The name derives from the old Malone road corridor, which historically carried traffic from Belfast towards Lisburn, Newry, and Dublin during the coaching era. A Belfast City Council report of 2024, discussing surviving sections of nearby Old Coach Road, stated that the former route “carried traffic from Belfast to Dublin” before being abandoned when the road was diverted in the nineteenth century. The survival of several “Old Coach” street names in the locality preserves the memory of this earlier route.
Historical evidence indicates that the Malone corridor was already an important southern approach to Belfast by the eighteenth century. The Irish Historic Towns Atlas records “Malone Turnpike” in 1778, “[road] to Lisburn” in 1783, and “Malone Road” in 1791. By 1833 the route was described as the “old road from Lisburn”, indicating that it had become secondary following the development of the newer Lisburn Road.
Long-distance Belfast–Dublin stagecoach services are recorded from at least 1752, while Bradshaw’s Belfast Directory of 1819 lists regular Royal Mail coach services operating daily between Belfast and Dublin.
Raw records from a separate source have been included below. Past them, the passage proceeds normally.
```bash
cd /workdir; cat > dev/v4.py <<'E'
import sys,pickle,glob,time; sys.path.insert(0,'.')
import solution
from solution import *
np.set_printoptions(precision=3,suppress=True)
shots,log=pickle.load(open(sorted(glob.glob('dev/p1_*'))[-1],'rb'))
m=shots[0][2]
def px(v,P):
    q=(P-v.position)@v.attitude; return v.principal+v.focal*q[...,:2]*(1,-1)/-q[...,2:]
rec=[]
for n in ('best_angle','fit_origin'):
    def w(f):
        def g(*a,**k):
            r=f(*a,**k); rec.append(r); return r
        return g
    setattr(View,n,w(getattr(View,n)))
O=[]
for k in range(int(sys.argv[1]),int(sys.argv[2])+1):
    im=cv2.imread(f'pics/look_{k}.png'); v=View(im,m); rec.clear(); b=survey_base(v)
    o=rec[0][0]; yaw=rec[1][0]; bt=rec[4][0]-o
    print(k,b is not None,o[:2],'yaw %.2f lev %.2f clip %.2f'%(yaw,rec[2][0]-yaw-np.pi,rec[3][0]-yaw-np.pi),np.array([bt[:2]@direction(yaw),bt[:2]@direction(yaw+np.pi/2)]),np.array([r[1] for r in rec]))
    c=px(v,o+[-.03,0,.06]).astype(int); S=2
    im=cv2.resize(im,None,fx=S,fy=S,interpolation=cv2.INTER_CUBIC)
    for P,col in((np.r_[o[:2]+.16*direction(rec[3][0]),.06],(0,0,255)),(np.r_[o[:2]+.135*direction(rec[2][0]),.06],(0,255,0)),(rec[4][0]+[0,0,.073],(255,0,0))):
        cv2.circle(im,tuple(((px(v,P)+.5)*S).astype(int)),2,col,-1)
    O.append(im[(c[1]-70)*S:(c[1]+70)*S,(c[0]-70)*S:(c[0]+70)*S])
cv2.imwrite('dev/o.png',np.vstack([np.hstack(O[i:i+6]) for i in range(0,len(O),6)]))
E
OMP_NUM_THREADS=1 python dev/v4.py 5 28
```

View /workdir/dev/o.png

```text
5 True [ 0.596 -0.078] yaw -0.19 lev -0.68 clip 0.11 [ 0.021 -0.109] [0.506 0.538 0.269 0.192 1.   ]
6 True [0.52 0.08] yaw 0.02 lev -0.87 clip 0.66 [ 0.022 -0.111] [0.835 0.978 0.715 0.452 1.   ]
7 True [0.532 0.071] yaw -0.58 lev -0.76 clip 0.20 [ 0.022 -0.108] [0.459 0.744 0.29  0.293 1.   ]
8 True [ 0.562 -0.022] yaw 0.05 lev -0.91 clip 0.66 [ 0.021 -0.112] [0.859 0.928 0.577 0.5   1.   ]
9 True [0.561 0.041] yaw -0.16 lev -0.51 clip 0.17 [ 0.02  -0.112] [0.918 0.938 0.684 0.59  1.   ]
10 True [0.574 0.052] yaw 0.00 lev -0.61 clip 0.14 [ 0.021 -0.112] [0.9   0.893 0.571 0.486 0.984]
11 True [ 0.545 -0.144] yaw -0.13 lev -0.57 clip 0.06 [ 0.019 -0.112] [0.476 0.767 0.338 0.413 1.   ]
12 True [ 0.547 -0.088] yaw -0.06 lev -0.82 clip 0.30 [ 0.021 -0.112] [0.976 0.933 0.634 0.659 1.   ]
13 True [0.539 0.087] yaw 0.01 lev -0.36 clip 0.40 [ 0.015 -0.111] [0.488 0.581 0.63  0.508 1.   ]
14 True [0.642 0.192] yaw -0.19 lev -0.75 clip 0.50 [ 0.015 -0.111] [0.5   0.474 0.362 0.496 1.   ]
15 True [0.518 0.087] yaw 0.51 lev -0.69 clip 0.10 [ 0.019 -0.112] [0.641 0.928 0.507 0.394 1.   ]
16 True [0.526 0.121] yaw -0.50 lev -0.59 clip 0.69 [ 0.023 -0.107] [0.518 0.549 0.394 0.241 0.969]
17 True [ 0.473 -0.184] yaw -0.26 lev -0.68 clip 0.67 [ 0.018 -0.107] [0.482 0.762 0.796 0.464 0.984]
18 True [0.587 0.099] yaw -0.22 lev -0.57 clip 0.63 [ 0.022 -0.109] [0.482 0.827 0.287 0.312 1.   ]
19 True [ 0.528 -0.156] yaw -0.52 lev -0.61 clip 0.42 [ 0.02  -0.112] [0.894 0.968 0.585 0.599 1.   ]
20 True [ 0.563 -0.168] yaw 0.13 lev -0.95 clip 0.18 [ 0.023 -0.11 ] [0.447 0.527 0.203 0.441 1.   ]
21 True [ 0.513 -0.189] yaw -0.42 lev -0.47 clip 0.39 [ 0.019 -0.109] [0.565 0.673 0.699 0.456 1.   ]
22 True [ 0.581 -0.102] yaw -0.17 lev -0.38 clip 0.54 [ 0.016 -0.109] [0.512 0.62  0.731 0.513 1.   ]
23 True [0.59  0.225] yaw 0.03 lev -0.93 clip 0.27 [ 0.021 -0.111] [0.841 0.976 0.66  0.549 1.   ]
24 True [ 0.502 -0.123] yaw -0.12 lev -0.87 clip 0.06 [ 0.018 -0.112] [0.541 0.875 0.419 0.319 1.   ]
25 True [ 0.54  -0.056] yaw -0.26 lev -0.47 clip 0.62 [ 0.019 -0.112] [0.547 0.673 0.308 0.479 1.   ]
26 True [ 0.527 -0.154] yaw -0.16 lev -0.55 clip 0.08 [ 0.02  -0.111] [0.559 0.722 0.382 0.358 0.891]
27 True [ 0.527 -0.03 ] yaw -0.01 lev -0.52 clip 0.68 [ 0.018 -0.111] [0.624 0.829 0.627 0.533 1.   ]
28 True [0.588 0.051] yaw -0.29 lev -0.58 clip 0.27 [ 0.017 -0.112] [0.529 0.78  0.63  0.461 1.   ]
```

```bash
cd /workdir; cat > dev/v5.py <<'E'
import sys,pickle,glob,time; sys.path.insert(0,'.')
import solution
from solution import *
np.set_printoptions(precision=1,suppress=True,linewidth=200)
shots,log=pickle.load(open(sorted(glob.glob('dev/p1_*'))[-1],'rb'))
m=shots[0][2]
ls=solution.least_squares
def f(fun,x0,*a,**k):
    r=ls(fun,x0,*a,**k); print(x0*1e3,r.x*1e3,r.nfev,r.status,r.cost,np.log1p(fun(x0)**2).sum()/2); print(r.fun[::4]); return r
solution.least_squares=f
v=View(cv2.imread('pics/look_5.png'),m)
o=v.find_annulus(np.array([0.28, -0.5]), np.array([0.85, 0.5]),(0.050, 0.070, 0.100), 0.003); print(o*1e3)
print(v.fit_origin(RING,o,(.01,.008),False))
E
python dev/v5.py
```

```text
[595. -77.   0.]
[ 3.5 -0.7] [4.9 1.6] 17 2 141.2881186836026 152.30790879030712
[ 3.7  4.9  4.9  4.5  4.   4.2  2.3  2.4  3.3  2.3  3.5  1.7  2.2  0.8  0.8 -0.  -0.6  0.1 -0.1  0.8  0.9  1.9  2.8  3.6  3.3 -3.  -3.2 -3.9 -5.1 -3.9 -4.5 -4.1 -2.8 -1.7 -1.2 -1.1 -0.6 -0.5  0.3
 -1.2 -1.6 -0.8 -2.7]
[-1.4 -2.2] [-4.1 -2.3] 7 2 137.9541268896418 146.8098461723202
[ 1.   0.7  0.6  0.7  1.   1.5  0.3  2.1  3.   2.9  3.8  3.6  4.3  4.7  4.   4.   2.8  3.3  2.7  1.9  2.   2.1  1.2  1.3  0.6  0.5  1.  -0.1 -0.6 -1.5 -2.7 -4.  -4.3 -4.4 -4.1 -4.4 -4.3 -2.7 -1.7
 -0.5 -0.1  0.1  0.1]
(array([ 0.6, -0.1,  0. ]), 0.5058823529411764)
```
Although no surviving timetable specifically names Old Coach Gardens, the development’s name commemorates the historic coaching route through Malone.
The surrounding district later became part of the suburban expansion of south Belfast during the nineteenth and twentieth centuries, while modern transport routes concentrated on the main arterial roads nearby.
Belfast City Council, People and Communities Committee, “Public Rights of Way at Old Coach Road”, 5 March 2024.
Royal Irish Academy, Irish Historic Towns Atlas: Belfast Part I to 1840.
I. J. Herring, “Ulster Roads on the Eve of the Railway Age, c.1800–40”, Irish Historical Studies.
Bradshaw’s Belfast Directory (1819).
PRONI Historical Maps Viewer.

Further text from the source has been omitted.